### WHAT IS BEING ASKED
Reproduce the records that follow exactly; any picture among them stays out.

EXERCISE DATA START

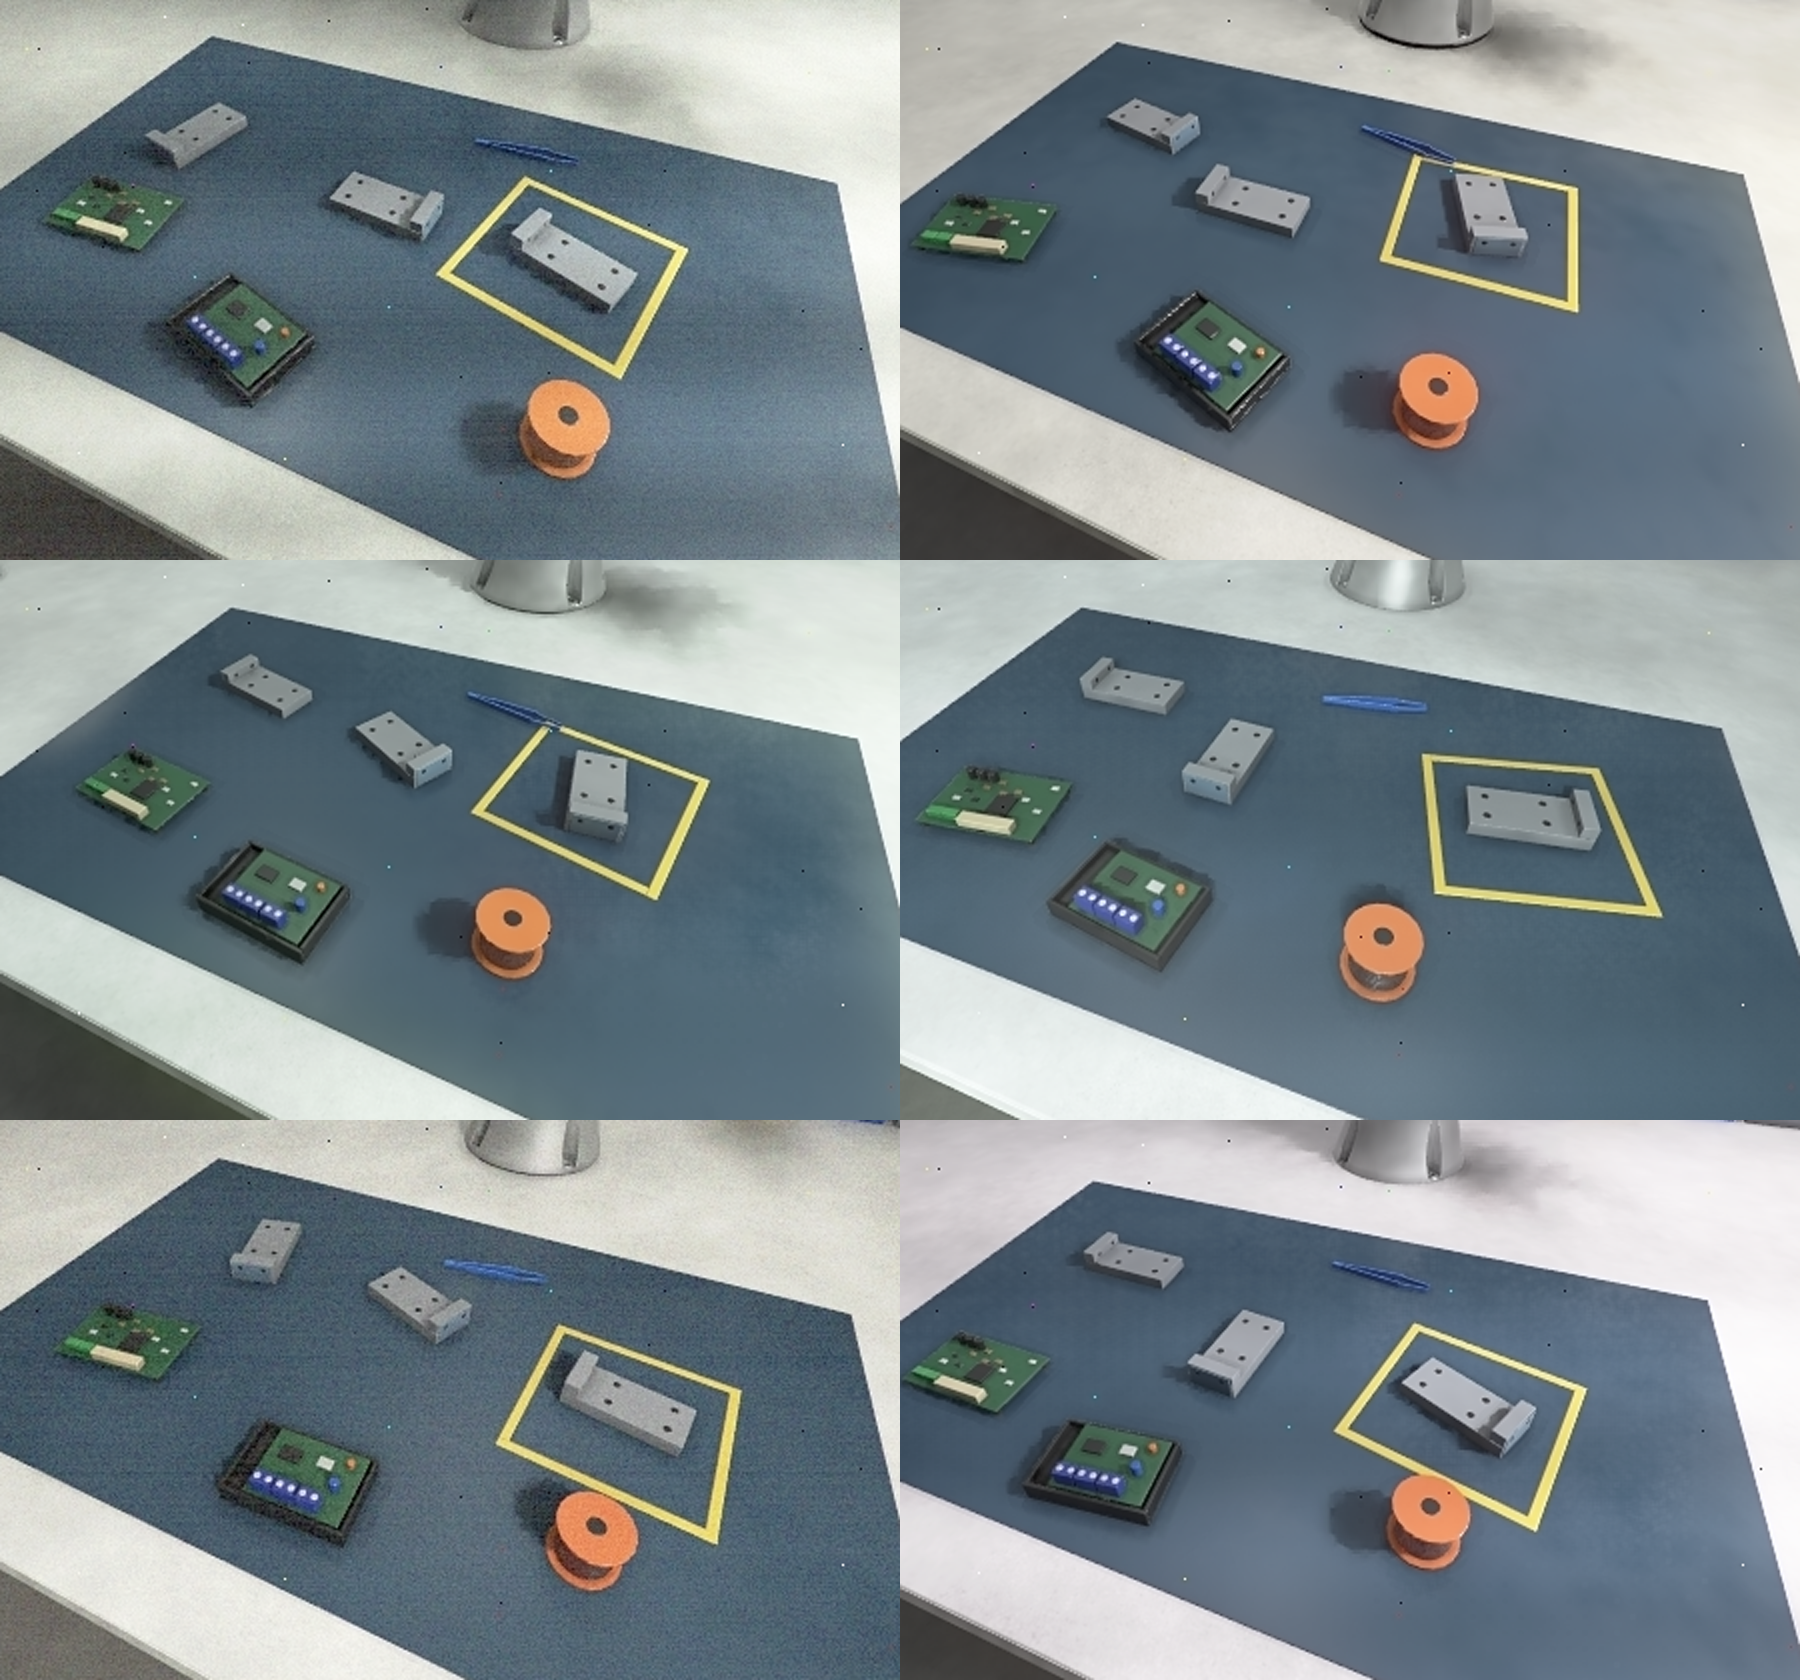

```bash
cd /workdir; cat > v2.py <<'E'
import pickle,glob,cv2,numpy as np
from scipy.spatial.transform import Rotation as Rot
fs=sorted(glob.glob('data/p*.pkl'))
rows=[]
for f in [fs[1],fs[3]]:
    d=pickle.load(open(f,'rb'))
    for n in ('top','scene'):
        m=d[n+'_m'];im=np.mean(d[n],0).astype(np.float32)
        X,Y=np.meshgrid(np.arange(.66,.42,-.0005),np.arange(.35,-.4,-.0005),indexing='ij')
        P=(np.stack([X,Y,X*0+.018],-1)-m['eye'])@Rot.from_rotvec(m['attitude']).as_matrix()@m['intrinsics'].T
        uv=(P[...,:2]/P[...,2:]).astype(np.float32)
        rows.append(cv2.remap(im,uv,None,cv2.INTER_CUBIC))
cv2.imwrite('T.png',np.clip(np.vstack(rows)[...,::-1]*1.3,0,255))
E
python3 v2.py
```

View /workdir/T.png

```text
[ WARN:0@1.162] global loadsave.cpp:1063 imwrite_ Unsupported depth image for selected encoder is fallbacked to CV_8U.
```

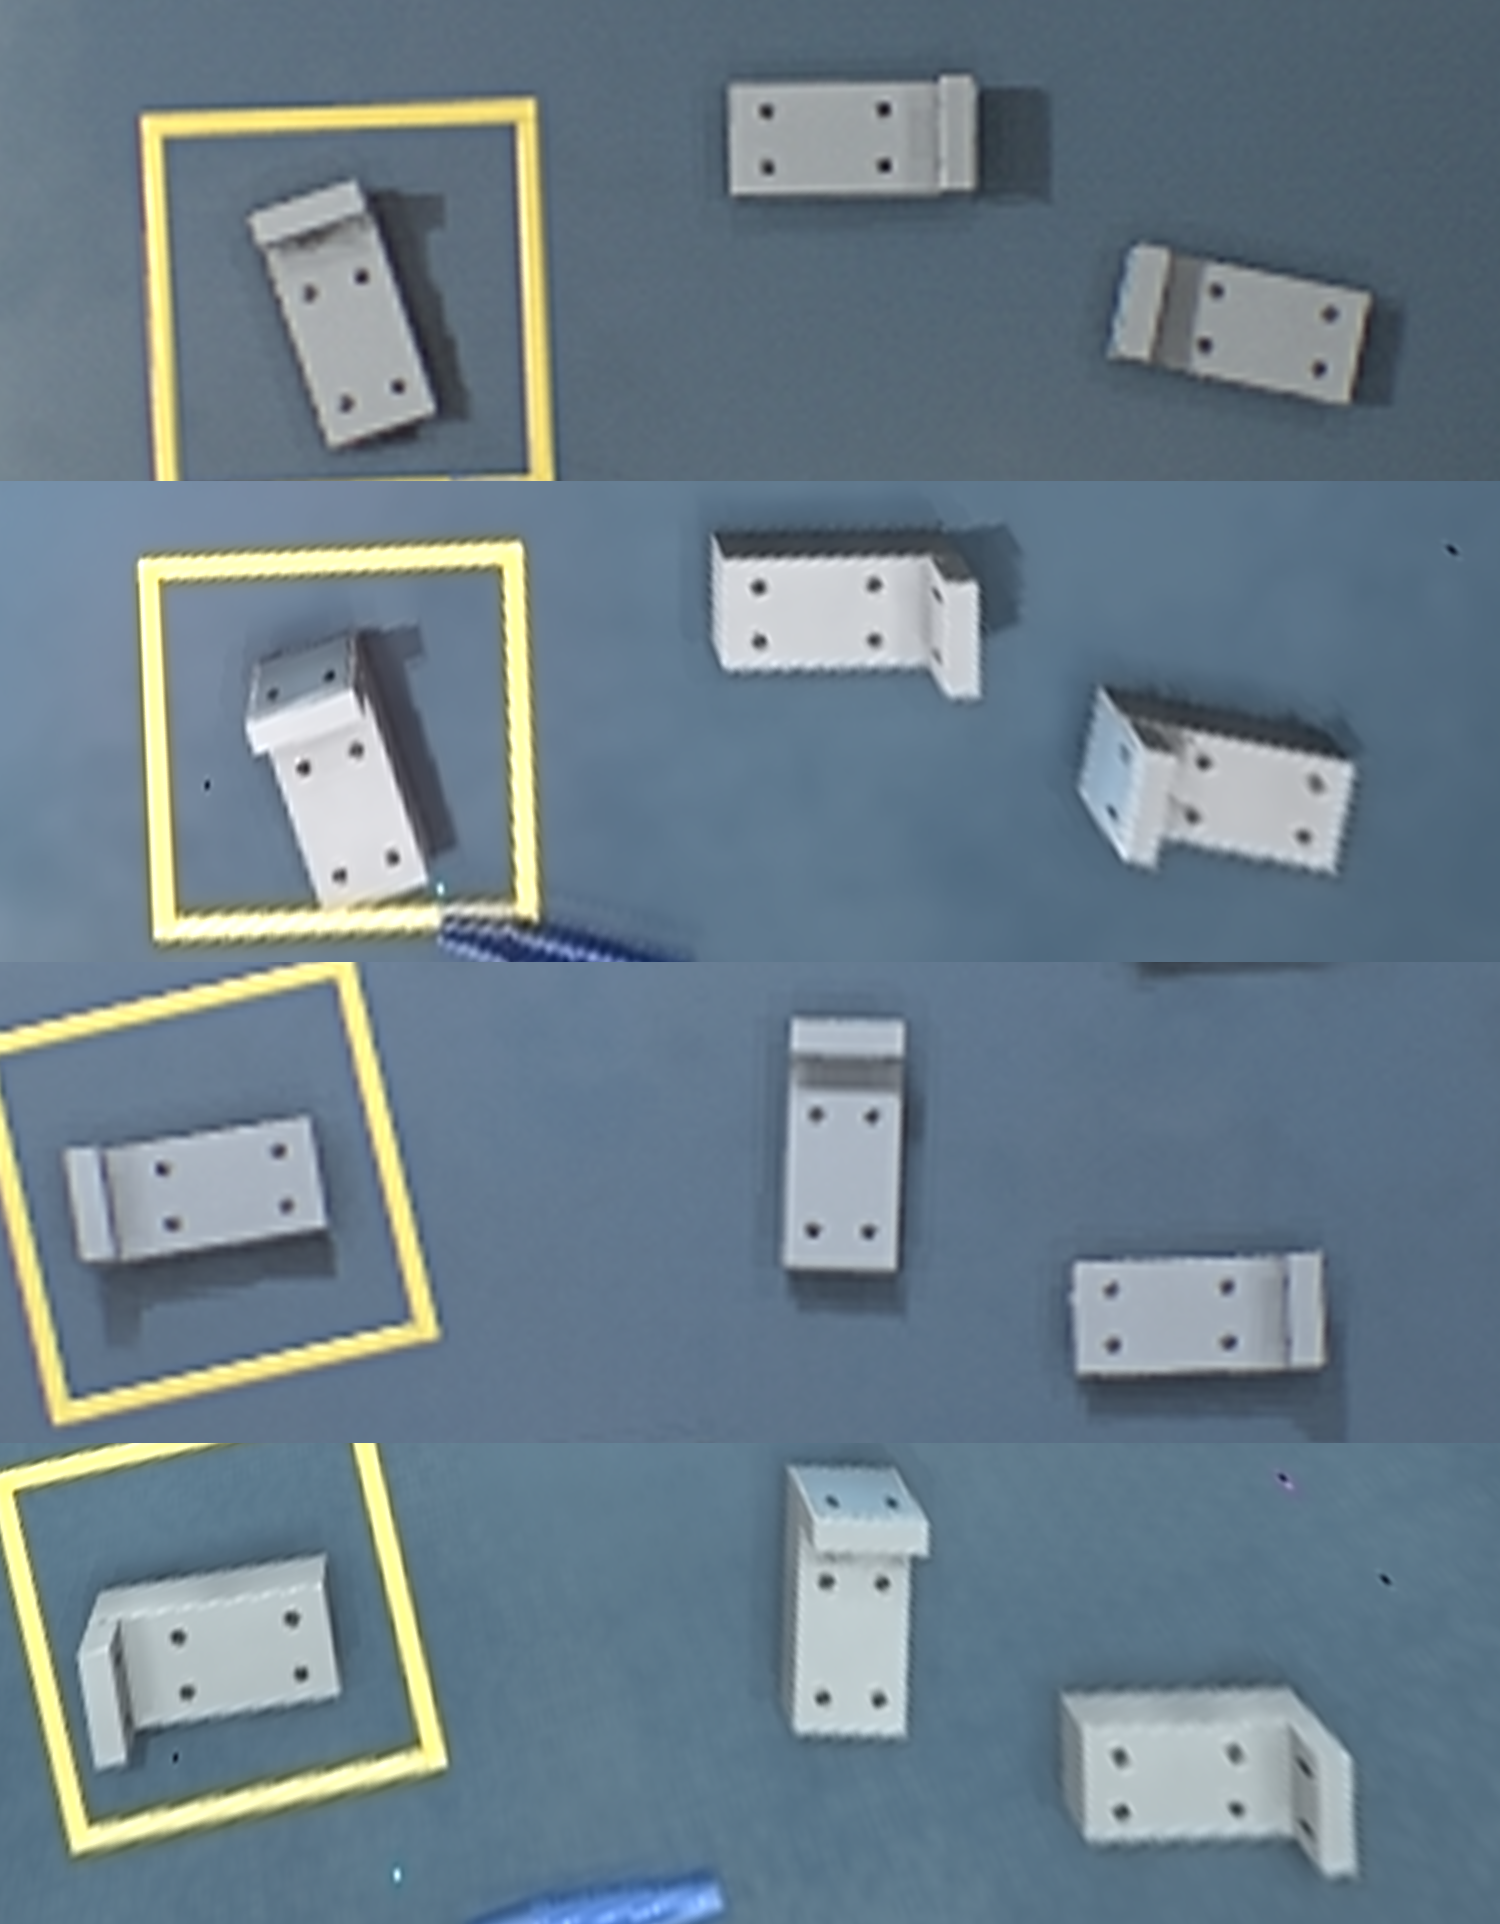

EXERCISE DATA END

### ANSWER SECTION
```bash
cd /workdir; cat > v2.py <<'E'
import pickle,glob,cv2,numpy as np
from scipy.spatial.transform import Rotation as Rot
fs=sorted(glob.glob('data/p*.pkl'))
rows=[]
for f in [fs[1],fs[3]]:
    d=pickle.load(open(f,'rb'))
    for n in ('top','scene'):
        m=d[n+'_m'];im=np.mean(d[n],0).astype(np.float32)
        X,Y=np.meshgrid(np.arange(.66,.42,-.0005),np.arange(.35,-.4,-.0005),indexing='ij')
        P=(np.stack([X,Y,X*0+.018],-1)-m['eye'])@Rot.from_rotvec(m['attitude']).as_matrix()@m['intrinsics'].T
        uv=(P[...,:2]/P[...,2:]).astype(np.float32)
        rows.append(cv2.remap(im,uv,None,cv2.INTER_CUBIC))
cv2.imwrite('T.png',np.clip(np.vstack(rows)[...,::-1]*1.3,0,255))
E
python3 v2.py
```

View /workdir/T.png

```text
[ WARN:0@1.162] global loadsave.cpp:1063 imwrite_ Unsupported depth image for selected encoder is fallbacked to CV_8U.
```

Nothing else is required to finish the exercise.